Man can only fight barbarism by reaching to its source, which lies within himself, in what Freud identified as the death drive. Against this drive, the religious imperative to love one's fellow human was, according to Freud, no more than an illusion that could only lead to flight or guilt.
Huber was just as clear-sighted as Freud about pseudo-spiritualities stirred by the fear of humanity's self-destruction. Beyond wishful thinking, he sought to achieve what Derrida, after Pascal, called the “reason of the heart”. In a letter to the Palestinians written the same year as Darwish's poem, Derrida called for a “we” that “speaks without diplomacy to the heart”. That “we” can be a subject, that this collective subject can voice “the reason of the heart, its political reason”, is the mystic's conviction: beyond the ego, there is not only death, but an even deeper life.
Huber knew that it was impossible to conceptually differentiate pseudo-mysticism from authentic mysticism, asceticism from escapism. Words can clear up ambiguities: the true mystic never forgets the violence that befalls those who are, to quote the title of Huber’s great oratorio, “humiliated - enslaved - abandoned - despised”.
He believed that liberation requires spiritual awakening but never ignored the fact that it also demands concrete, physical struggle. Spirituality is no substitute for revolution. It must, however, preserve its meaning and value, and prevent it from turning into new oppressions: Huber was with Ernesto Cardenal against capitalist barbarism, and with Ossip Mandelstam against totalitarian barbarism.
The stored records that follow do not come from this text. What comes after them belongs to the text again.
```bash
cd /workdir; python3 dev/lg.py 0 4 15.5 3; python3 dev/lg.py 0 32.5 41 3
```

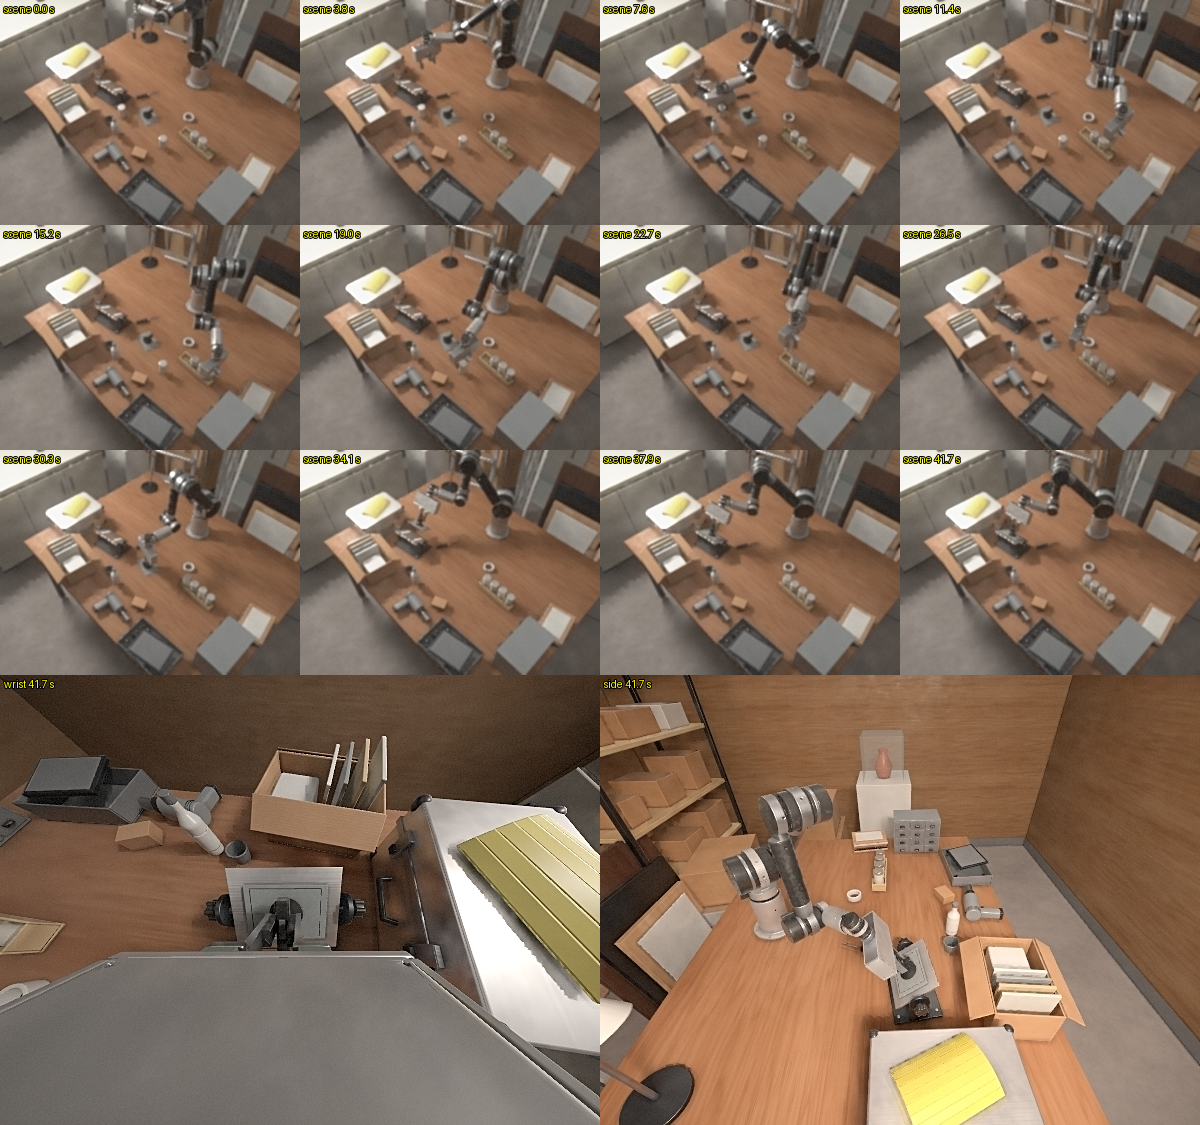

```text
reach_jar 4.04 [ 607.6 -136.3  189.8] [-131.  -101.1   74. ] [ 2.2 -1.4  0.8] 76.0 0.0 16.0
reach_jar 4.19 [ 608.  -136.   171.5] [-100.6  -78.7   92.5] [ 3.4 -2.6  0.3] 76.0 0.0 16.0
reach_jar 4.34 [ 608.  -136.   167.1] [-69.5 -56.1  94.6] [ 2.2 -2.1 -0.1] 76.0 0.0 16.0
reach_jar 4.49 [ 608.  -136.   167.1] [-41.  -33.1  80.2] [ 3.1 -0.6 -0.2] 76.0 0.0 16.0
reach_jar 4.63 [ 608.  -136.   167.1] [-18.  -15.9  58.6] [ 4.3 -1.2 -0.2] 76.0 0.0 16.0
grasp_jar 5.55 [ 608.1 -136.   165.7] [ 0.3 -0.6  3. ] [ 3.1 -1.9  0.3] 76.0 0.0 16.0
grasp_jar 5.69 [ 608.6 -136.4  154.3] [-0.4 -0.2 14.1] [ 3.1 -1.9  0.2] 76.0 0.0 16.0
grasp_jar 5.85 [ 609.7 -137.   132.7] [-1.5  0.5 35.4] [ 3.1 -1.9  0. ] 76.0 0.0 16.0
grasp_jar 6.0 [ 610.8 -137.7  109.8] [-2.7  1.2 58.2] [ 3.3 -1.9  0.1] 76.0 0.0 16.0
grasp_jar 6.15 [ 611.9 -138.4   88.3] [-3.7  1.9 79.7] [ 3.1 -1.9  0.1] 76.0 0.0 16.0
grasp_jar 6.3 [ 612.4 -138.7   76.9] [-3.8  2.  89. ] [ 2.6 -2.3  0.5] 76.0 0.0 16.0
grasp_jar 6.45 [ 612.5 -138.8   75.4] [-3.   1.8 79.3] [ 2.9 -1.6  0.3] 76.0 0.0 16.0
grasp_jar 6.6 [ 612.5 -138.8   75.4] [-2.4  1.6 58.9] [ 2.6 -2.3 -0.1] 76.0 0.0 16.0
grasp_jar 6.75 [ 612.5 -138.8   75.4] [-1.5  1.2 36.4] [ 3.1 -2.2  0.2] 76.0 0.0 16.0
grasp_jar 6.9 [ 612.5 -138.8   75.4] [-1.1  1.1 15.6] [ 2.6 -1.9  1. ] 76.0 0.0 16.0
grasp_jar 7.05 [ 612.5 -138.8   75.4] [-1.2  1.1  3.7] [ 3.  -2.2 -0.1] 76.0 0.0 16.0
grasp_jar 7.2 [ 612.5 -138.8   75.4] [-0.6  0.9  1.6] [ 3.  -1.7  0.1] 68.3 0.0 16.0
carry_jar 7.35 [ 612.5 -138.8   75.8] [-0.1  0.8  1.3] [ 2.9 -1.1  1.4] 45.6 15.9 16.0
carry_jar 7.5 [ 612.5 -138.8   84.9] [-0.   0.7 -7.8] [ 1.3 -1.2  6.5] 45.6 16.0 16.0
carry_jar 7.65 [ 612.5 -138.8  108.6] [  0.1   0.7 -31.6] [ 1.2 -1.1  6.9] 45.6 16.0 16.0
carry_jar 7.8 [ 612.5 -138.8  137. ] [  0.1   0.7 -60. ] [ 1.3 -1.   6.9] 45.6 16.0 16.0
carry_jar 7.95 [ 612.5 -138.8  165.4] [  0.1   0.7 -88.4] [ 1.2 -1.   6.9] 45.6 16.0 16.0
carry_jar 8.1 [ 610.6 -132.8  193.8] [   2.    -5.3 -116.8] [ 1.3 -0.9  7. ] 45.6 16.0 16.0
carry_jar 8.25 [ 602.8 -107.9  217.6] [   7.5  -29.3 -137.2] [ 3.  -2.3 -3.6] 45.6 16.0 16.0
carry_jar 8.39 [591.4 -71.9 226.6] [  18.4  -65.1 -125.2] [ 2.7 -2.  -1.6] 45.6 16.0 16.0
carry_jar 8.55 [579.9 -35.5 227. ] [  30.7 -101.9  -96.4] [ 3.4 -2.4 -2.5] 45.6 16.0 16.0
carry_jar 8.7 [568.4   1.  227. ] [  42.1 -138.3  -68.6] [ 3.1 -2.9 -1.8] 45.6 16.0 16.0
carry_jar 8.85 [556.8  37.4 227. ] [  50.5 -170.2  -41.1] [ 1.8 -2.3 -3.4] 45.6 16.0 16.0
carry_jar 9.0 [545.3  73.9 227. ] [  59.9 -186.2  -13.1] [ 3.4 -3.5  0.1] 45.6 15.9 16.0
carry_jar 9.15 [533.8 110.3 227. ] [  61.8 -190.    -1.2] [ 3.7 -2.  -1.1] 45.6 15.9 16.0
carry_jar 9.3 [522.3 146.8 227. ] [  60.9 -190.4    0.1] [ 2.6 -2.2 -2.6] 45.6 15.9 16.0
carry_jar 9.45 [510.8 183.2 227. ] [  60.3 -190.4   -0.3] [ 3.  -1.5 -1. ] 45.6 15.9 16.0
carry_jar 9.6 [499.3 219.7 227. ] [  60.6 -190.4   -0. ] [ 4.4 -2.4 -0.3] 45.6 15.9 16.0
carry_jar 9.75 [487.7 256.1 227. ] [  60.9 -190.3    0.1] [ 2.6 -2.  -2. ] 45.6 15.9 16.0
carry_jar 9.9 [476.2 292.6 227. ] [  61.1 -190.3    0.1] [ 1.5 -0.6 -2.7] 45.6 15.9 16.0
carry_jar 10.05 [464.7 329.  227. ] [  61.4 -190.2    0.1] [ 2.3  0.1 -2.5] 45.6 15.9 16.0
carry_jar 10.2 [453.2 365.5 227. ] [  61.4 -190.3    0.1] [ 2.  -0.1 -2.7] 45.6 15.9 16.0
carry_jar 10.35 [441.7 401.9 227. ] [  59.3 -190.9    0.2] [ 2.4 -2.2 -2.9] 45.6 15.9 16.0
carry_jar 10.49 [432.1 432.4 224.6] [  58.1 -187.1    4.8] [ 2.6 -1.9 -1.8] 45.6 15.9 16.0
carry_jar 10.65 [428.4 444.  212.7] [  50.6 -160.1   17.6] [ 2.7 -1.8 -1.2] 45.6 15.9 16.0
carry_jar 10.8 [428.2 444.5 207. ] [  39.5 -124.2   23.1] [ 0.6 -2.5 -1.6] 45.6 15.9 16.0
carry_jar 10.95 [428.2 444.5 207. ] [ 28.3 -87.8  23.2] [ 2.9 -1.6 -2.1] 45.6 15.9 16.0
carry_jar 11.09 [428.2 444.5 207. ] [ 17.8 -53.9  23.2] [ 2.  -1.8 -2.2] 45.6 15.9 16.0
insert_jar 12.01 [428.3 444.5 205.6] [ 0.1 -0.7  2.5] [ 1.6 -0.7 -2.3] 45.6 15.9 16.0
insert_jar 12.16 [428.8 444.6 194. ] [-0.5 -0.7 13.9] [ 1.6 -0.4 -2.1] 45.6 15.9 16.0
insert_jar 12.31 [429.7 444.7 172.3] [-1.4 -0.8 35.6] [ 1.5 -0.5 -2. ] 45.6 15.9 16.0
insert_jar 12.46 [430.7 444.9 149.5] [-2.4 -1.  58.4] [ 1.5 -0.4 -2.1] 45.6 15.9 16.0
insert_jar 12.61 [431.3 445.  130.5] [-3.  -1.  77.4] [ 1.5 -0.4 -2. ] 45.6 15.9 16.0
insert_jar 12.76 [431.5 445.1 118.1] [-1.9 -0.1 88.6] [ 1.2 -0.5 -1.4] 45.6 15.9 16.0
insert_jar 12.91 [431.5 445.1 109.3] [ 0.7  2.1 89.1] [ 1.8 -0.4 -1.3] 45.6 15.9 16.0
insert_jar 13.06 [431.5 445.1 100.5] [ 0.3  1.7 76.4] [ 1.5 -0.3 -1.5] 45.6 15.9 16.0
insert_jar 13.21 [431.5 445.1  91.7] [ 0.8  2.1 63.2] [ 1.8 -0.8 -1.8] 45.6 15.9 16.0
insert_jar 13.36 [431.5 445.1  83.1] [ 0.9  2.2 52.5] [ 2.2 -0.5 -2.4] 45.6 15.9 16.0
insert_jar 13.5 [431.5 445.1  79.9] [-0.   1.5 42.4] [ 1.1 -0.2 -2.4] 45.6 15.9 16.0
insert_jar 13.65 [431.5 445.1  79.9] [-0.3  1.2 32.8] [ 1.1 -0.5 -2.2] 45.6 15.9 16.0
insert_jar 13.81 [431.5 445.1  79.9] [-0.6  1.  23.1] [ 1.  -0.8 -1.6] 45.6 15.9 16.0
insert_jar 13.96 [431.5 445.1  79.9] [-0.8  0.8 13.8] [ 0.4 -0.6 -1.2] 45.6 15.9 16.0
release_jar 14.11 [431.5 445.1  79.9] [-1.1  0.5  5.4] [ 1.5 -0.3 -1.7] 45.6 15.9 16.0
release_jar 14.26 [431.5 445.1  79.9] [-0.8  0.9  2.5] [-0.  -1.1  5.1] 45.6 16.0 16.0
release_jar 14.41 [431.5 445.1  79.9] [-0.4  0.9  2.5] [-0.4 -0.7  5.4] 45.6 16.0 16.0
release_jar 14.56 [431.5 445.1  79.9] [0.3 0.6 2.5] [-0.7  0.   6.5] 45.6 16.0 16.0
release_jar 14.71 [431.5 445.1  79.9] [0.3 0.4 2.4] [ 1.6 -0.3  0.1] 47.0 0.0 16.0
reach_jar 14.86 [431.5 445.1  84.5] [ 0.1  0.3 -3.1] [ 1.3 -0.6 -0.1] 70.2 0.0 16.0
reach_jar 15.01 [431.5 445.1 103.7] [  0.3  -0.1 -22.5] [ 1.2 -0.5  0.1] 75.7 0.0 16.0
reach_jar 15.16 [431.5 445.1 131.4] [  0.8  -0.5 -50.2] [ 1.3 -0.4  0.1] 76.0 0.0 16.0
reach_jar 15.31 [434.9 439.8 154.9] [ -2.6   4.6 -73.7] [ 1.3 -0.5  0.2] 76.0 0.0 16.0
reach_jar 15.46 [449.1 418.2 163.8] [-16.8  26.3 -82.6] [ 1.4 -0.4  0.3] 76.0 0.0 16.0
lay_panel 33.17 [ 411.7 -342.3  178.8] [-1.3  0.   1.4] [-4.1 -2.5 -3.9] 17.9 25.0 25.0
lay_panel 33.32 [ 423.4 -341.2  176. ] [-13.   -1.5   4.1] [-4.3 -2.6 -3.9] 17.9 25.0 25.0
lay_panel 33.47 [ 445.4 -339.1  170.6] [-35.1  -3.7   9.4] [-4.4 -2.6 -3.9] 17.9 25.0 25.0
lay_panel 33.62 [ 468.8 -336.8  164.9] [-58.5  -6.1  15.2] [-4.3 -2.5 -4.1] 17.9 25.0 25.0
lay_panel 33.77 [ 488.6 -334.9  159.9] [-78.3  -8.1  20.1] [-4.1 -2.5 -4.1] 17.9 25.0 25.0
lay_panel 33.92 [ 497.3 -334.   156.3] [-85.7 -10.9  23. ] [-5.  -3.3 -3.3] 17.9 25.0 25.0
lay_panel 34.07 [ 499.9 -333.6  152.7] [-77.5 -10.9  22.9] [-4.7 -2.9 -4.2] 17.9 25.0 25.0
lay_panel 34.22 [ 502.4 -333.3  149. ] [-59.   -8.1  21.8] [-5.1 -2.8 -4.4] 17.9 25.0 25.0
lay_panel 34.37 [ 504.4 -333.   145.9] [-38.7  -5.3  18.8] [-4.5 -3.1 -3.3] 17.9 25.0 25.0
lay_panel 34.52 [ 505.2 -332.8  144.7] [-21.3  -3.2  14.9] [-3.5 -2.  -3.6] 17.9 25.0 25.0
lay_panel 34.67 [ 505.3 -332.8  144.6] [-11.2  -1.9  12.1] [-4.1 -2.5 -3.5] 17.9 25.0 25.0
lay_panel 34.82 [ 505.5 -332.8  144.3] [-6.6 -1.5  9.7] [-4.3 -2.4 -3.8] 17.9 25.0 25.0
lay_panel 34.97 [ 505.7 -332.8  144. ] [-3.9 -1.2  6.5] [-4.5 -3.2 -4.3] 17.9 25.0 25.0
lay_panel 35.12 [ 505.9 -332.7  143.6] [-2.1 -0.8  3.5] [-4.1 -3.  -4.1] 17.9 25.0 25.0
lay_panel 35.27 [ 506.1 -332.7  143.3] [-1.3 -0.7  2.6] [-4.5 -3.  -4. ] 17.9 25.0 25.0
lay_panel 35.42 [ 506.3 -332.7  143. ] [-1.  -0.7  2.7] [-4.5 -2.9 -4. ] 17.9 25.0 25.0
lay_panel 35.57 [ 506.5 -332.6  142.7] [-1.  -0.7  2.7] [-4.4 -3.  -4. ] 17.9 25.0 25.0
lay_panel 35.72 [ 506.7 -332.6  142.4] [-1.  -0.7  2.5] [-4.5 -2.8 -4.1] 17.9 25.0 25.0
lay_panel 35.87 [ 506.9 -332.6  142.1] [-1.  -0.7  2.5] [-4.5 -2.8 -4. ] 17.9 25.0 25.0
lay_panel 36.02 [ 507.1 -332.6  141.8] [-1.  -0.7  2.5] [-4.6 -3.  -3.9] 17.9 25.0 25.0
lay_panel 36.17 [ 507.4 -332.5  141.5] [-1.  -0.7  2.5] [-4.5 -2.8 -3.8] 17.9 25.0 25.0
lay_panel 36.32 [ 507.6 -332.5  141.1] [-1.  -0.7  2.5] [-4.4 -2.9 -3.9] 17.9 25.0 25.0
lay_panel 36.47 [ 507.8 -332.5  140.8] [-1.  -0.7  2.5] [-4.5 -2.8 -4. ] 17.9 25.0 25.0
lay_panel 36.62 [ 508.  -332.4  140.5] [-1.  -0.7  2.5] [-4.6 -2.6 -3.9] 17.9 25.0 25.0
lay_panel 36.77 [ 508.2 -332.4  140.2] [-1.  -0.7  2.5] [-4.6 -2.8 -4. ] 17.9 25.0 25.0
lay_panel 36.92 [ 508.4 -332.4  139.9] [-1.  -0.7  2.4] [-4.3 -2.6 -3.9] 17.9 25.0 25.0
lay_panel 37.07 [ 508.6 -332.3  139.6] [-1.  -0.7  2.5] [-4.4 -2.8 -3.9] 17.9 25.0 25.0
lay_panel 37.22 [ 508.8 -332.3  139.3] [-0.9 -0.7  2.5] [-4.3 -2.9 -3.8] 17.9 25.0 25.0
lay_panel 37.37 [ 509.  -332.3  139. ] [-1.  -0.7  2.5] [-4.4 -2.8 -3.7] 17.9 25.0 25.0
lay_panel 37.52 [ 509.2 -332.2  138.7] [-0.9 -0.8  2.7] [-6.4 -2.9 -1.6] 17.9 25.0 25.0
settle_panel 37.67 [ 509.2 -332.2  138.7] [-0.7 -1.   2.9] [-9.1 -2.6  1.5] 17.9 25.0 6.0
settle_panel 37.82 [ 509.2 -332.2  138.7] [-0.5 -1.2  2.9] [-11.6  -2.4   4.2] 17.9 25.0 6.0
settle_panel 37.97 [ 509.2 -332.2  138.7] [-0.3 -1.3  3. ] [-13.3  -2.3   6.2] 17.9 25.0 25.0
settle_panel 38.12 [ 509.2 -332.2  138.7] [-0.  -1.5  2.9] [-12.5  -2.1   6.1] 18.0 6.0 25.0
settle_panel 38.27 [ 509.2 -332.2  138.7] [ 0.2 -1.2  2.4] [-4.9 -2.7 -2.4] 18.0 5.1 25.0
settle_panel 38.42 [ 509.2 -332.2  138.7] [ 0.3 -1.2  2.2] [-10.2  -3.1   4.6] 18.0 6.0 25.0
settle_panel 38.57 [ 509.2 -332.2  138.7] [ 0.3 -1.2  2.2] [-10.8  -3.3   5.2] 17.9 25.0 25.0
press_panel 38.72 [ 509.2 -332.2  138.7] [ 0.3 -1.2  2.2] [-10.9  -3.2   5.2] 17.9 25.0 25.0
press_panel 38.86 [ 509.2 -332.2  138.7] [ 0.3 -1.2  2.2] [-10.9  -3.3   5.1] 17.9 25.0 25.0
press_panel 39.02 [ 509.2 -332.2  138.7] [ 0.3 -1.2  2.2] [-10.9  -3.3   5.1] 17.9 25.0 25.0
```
While words remove ambiguities and cut short any complacent passivity, they are not enough to give substance to mysticism, which is grounded in experience, not belief.
The law of the descending movement
Of music, Huber says we know only one thing: “it is a form of human expression inherent in our need to live, which has directly to do with our existential time insofar as it is presence and passage.” He found in the theory of relativity confirmation of Christian mysticism, Zen and Sufism: if matter is energy, if the universe is movement, then the musical experience can restore the listener's profound awareness of his being-in-the-world. Indeed, this was the original purpose of music as a ritual practice. Drawing from medieval and Arabic music, Huber’s own works rejects both traditionalism and gratuitous experimentation: formal rigidity, of whichever kind, would be a symptom of the petrification of the soul.
Huber was convinced that neither music nor humanity could exist without transcendence. Like all spiritual visions, Klaus Huber's work cannot be circumscribed by programmatic formulas, and its truth can only be experienced through listening - all that language can do is prepare the listener by pointing out the direction in which they will be invited to travel.
Simone Weil wrote that “grace is the law of the descending movement”: music may initiate this movement by leading the soul to tread the rough paths of the world on its silken feet.